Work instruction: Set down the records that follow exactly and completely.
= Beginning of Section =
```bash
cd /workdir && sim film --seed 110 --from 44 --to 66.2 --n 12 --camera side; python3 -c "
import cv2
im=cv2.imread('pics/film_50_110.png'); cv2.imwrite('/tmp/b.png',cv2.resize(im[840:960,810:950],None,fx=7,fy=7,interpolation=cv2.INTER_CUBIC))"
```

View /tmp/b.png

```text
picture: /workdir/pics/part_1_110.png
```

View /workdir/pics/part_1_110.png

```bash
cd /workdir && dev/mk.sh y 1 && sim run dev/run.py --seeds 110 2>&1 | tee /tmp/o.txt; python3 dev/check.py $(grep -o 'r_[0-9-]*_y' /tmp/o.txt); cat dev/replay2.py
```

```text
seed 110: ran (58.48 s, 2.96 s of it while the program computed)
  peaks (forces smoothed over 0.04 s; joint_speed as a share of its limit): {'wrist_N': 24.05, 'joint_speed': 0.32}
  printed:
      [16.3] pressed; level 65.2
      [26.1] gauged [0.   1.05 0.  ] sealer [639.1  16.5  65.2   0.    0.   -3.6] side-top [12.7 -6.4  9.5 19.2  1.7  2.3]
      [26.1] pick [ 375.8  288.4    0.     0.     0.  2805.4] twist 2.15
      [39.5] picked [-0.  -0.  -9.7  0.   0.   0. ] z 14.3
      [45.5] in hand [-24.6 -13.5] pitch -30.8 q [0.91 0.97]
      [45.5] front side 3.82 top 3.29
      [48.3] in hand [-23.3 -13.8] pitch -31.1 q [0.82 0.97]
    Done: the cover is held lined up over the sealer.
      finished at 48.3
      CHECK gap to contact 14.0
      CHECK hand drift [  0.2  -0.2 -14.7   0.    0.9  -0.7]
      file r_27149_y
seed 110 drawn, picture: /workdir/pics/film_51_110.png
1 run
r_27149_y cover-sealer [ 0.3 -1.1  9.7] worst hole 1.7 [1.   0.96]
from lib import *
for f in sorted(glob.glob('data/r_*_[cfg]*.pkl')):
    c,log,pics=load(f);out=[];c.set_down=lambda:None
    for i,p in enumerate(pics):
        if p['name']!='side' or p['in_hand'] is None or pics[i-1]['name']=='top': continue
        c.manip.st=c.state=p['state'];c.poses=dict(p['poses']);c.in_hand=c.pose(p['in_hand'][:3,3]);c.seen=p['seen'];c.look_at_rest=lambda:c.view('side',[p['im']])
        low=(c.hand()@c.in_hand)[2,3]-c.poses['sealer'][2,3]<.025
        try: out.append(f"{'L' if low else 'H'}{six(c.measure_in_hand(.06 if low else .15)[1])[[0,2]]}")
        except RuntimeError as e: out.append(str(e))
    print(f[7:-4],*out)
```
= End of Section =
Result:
```bash
cd /workdir && sim film --seed 110 --from 44 --to 66.2 --n 12 --camera side; python3 -c "
import cv2
im=cv2.imread('pics/film_50_110.png'); cv2.imwrite('/tmp/b.png',cv2.resize(im[840:960,810:950],None,fx=7,fy=7,interpolation=cv2.INTER_CUBIC))"
```

View /tmp/b.png

```text
picture: /workdir/pics/part_1_110.png
```

View /workdir/pics/part_1_110.png

```bash
cd /workdir && dev/mk.sh y 1 && sim run dev/run.py --seeds 110 2>&1 | tee /tmp/o.txt; python3 dev/check.py $(grep -o 'r_[0-9-]*_y' /tmp/o.txt); cat dev/replay2.py
```

```text
seed 110: ran (58.48 s, 2.96 s of it while the program computed)
  peaks (forces smoothed over 0.04 s; joint_speed as a share of its limit): {'wrist_N': 24.05, 'joint_speed': 0.32}
  printed:
      [16.3] pressed; level 65.2
      [26.1] gauged [0.   1.05 0.  ] sealer [639.1  16.5  65.2   0.    0.   -3.6] side-top [12.7 -6.4  9.5 19.2  1.7  2.3]
      [26.1] pick [ 375.8  288.4    0.     0.     0.  2805.4] twist 2.15
      [39.5] picked [-0.  -0.  -9.7  0.   0.   0. ] z 14.3
      [45.5] in hand [-24.6 -13.5] pitch -30.8 q [0.91 0.97]
      [45.5] front side 3.82 top 3.29
      [48.3] in hand [-23.3 -13.8] pitch -31.1 q [0.82 0.97]
    Done: the cover is held lined up over the sealer.
      finished at 48.3
      CHECK gap to contact 14.0
      CHECK hand drift [  0.2  -0.2 -14.7   0.    0.9  -0.7]
      file r_27149_y
seed 110 drawn, picture: /workdir/pics/film_51_110.png
1 run
r_27149_y cover-sealer [ 0.3 -1.1  9.7] worst hole 1.7 [1.   0.96]
from lib import *
for f in sorted(glob.glob('data/r_*_[cfg]*.pkl')):
    c,log,pics=load(f);out=[];c.set_down=lambda:None
    for i,p in enumerate(pics):
        if p['name']!='side' or p['in_hand'] is None or pics[i-1]['name']=='top': continue
        c.manip.st=c.state=p['state'];c.poses=dict(p['poses']);c.in_hand=c.pose(p['in_hand'][:3,3]);c.seen=p['seen'];c.look_at_rest=lambda:c.view('side',[p['im']])
        low=(c.hand()@c.in_hand)[2,3]-c.poses['sealer'][2,3]<.025
        try: out.append(f"{'L' if low else 'H'}{six(c.measure_in_hand(.06 if low else .15)[1])[[0,2]]}")
        except RuntimeError as e: out.append(str(e))
    print(f[7:-4],*out)
```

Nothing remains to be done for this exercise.